As Justice Antonin Scalia famously quipped in a similar case: Congress “does not … hide elephants in mouseholes.”
This major questions doctrine upholds an important constitutional principle: the nation’s laws should be framed by Congress. It helps to ensure that presidents cannot perform an end run around the legislative branch.
This doctrine also changes the incentives inside Congress in necessary ways. When members of Congress know that the executive isn’t there to bail them out for not acting, it encourages them to make the decisions that the Constitution requires them to make.
No Authorization From Congress
The Biden administration’s plan to cancel student loan debt is vulnerable under the major questions doctrine.
The administration relies on the HEROES Act of 2003, which authorizes the secretary of education to “waive or modify any statutory or regulatory provision” related to the federal student financial assistance programs, “in connection with a war or other military operation or national emergency.”

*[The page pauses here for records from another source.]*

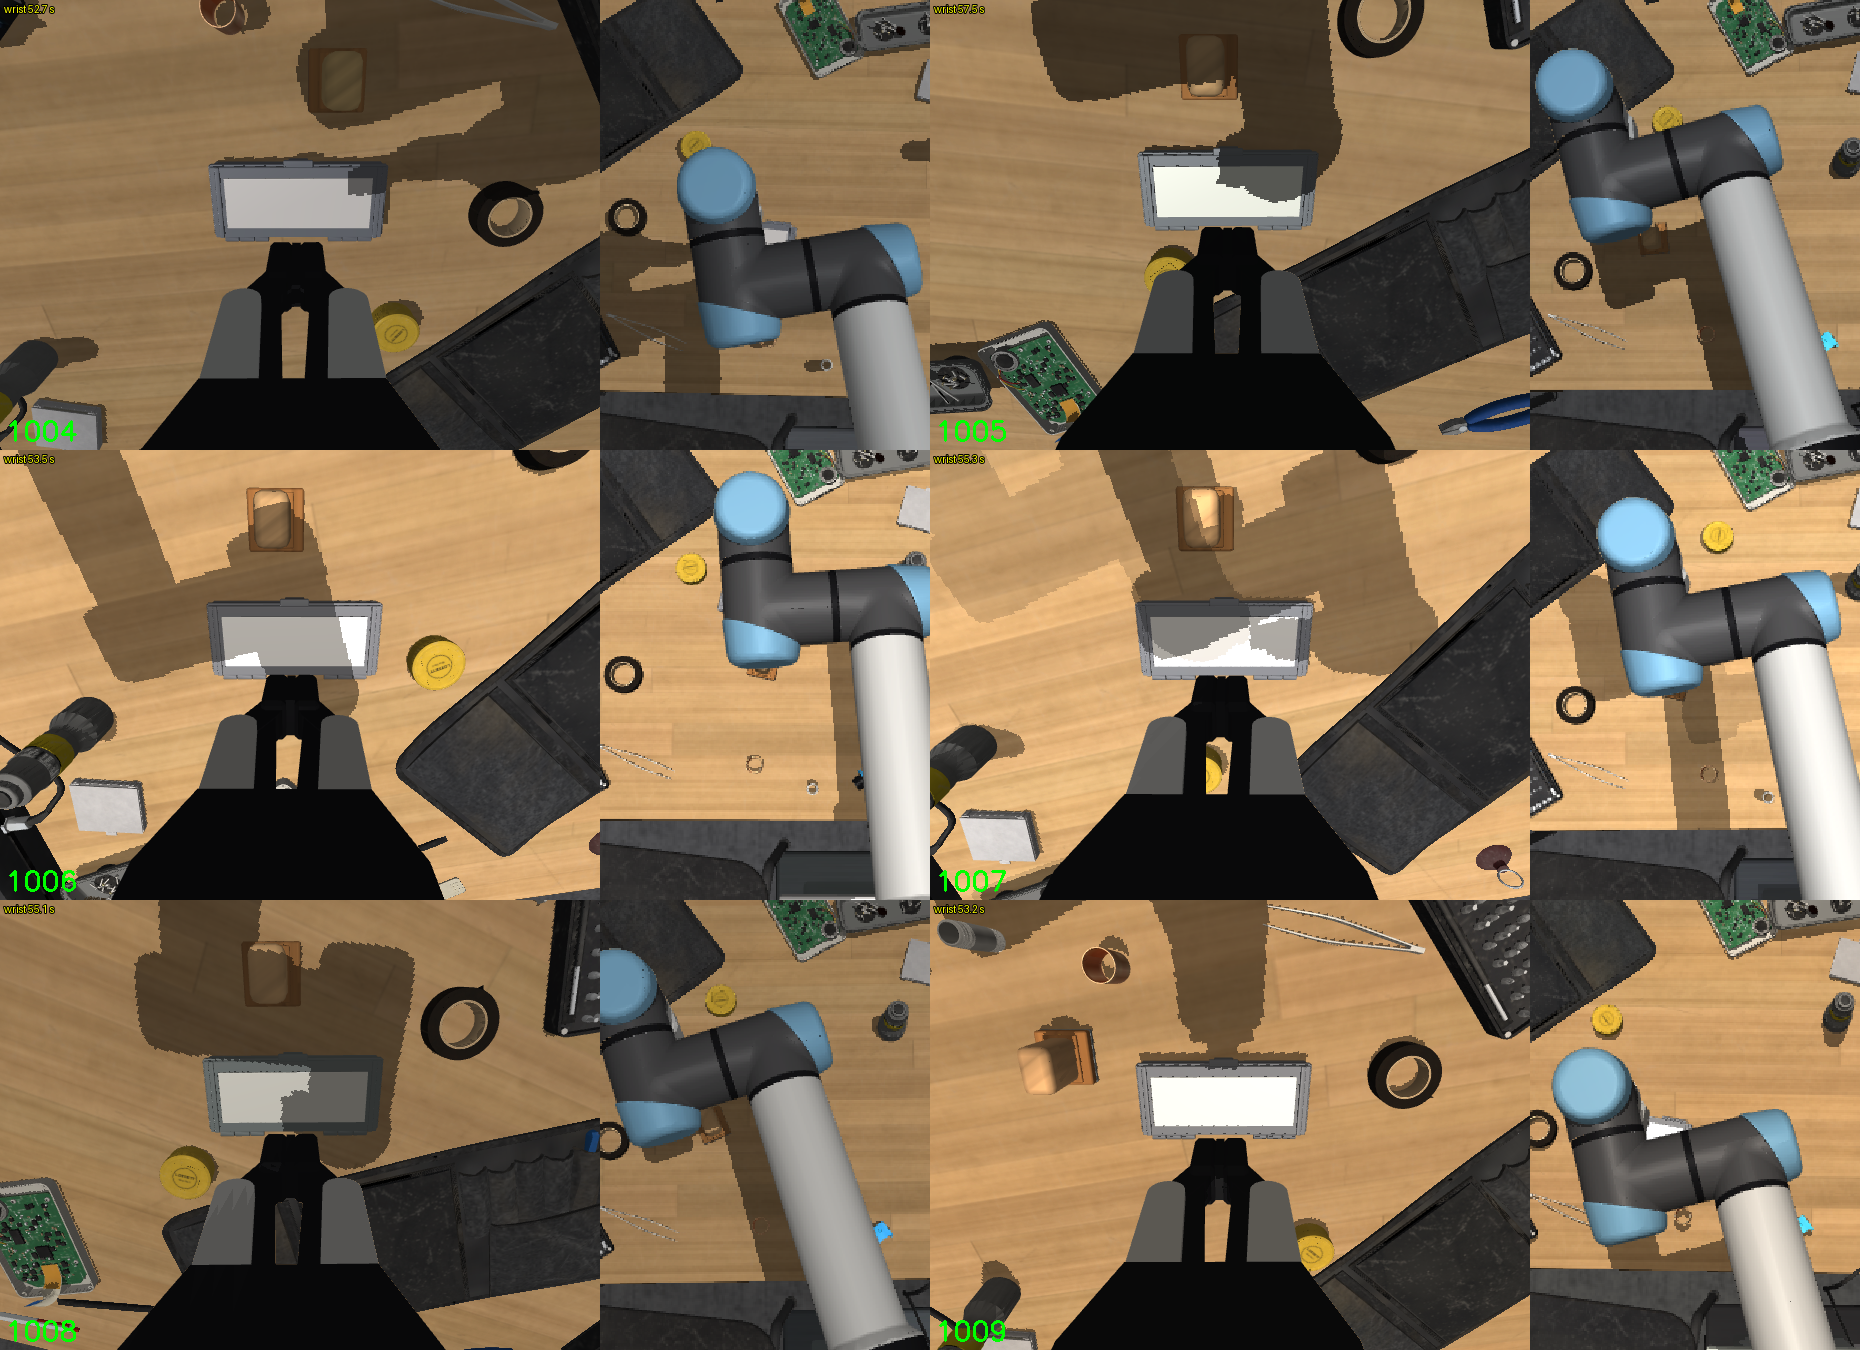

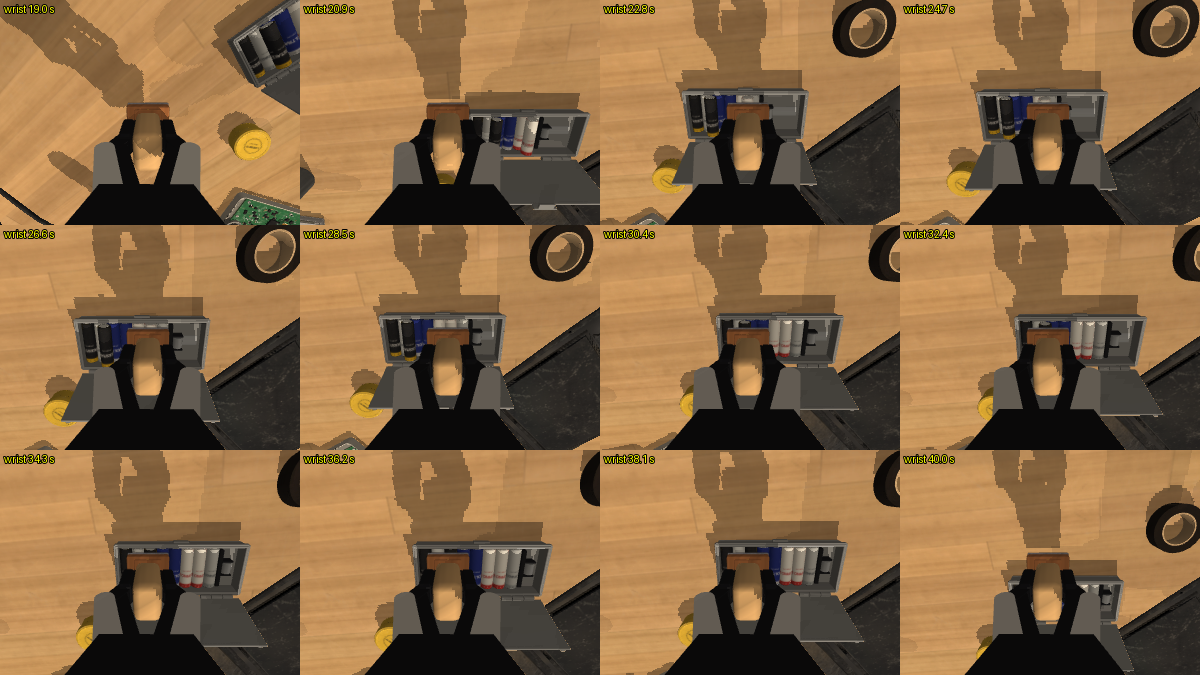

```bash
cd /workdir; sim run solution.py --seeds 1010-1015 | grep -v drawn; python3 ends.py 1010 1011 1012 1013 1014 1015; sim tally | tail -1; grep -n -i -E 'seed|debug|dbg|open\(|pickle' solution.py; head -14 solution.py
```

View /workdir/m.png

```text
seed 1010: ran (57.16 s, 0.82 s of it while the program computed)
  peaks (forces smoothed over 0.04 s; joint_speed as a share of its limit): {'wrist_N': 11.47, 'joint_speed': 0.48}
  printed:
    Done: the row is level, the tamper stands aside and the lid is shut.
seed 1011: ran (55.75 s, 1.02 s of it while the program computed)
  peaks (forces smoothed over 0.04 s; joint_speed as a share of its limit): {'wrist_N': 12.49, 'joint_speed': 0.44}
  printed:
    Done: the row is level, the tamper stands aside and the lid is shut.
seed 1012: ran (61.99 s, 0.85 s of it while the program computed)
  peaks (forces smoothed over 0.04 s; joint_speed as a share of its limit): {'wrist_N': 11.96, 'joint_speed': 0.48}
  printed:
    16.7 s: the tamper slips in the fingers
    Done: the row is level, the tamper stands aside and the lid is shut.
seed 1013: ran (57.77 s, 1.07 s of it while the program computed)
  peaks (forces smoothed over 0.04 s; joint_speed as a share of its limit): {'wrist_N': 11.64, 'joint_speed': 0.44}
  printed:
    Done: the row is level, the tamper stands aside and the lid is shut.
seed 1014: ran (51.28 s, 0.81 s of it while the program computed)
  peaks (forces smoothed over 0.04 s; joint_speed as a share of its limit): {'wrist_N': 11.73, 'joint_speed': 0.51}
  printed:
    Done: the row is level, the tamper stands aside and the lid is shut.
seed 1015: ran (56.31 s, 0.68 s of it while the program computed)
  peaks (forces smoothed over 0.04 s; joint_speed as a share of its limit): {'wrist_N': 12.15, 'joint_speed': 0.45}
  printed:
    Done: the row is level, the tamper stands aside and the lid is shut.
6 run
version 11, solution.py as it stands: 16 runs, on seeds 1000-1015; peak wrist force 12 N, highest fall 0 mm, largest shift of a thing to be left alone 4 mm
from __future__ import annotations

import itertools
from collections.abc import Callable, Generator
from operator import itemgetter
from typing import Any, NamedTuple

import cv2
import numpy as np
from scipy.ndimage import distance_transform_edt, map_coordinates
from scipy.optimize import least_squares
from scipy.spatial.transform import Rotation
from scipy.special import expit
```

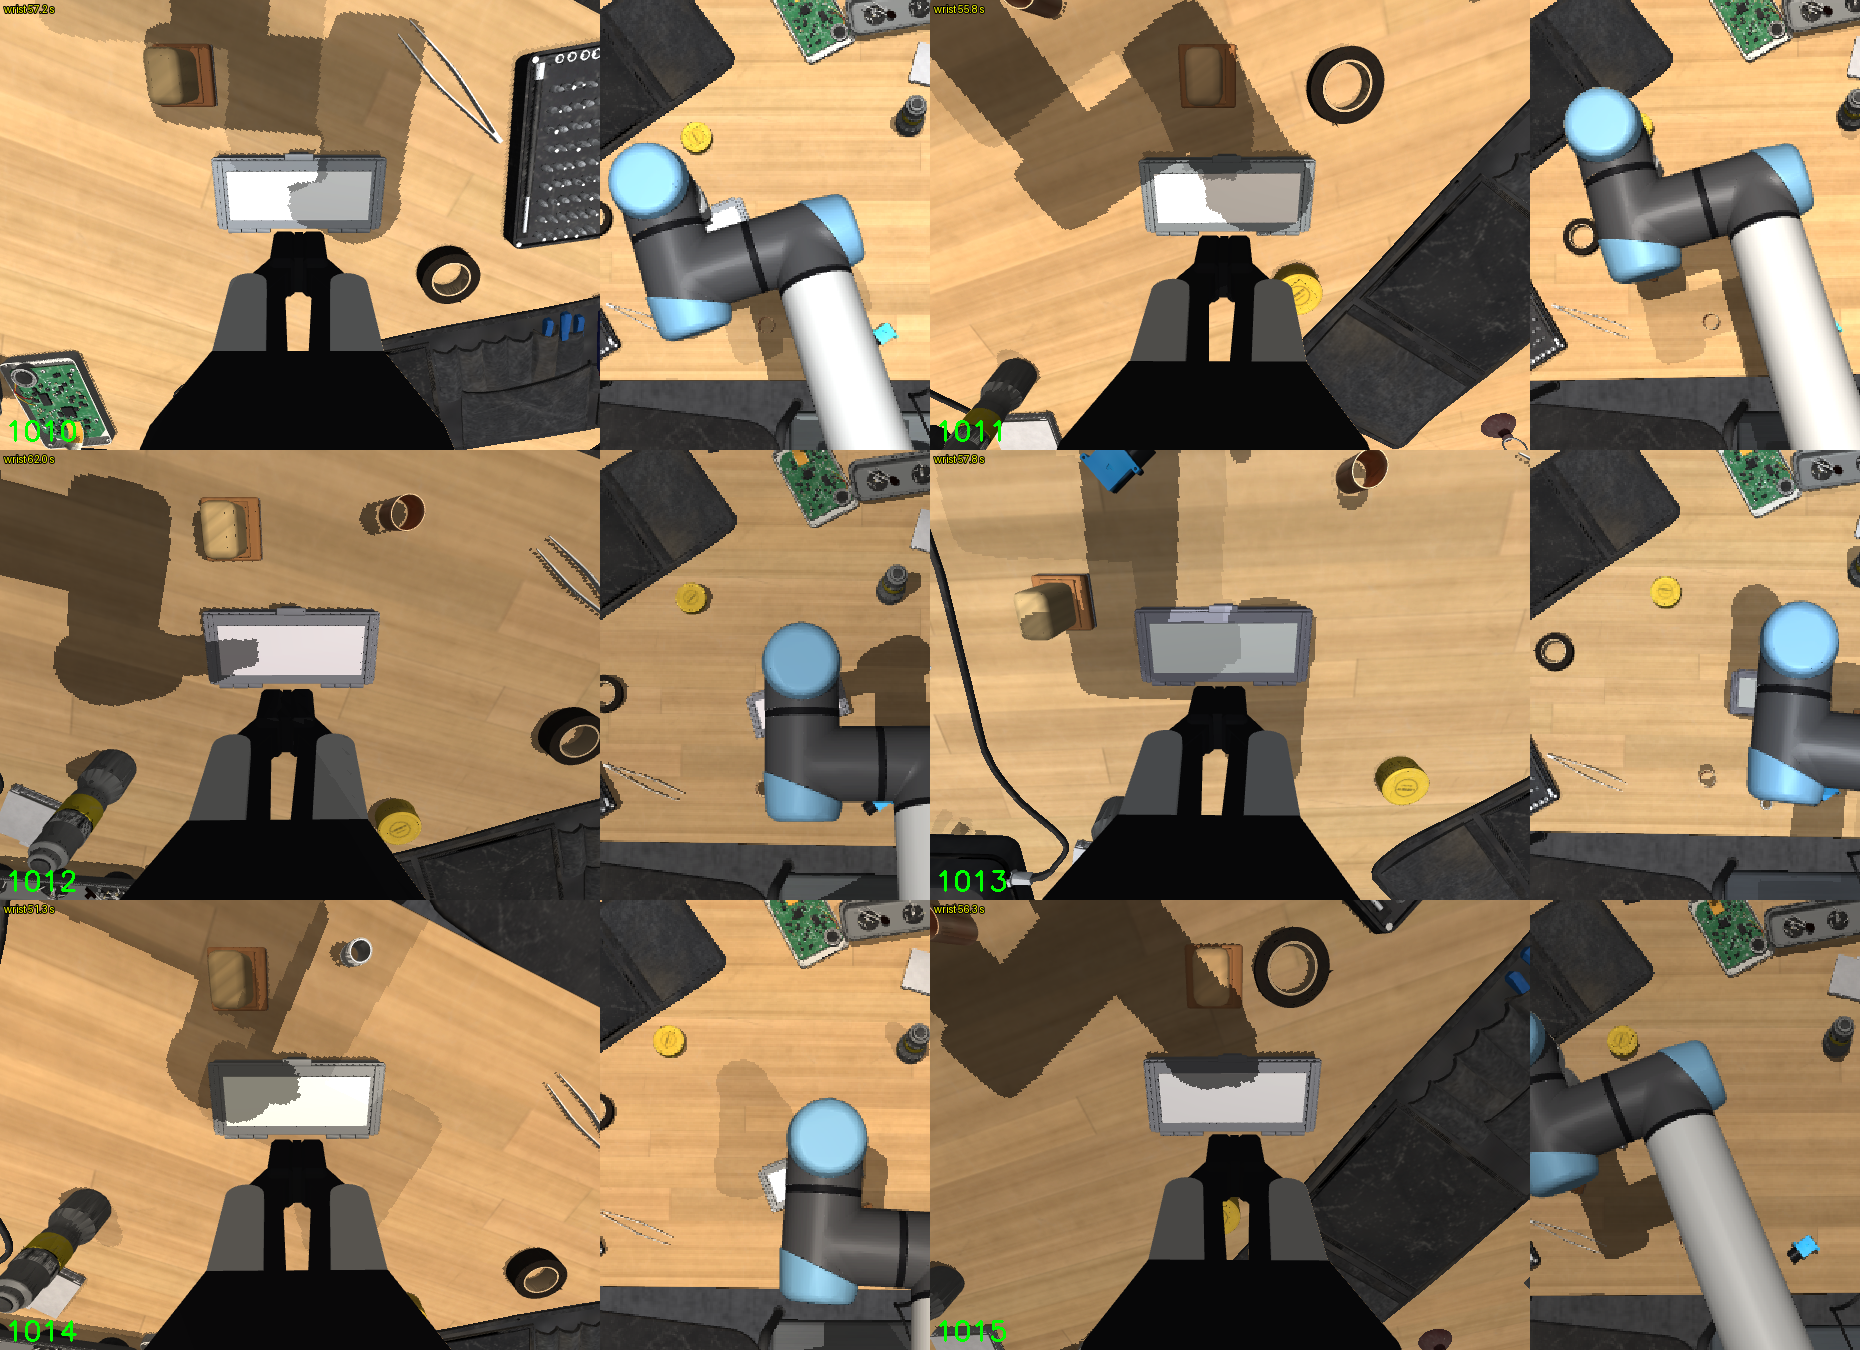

At first glance, like the law in the case of Brown and Williamson, this appears to be almost unlimited authority. However, the HEROES Act also limits the discretion of the education secretary in several ways.
One of those limits requires the secretary, when using this authority, to ensure that recipients of student loans “are not placed in a worse position financially because of” the emergency. These limits suggest that Congress did not grant the education secretary unlimited power to waive student loan obligations.
Biden’s plan to “forgive” student loans is clearly a political issue of great significance. Politico reports that the Biden White House was inundated with letters on the question.
As the Supreme Court has made clear in recent years that when the president presumes the authority to decide such major questions, it must be pursuant only to a clear authorization from Congress to make the policy.
This safeguard helps to preserve the balance of power struck by the Constitution, as well as the republican system of self-government through elected representatives in Congress.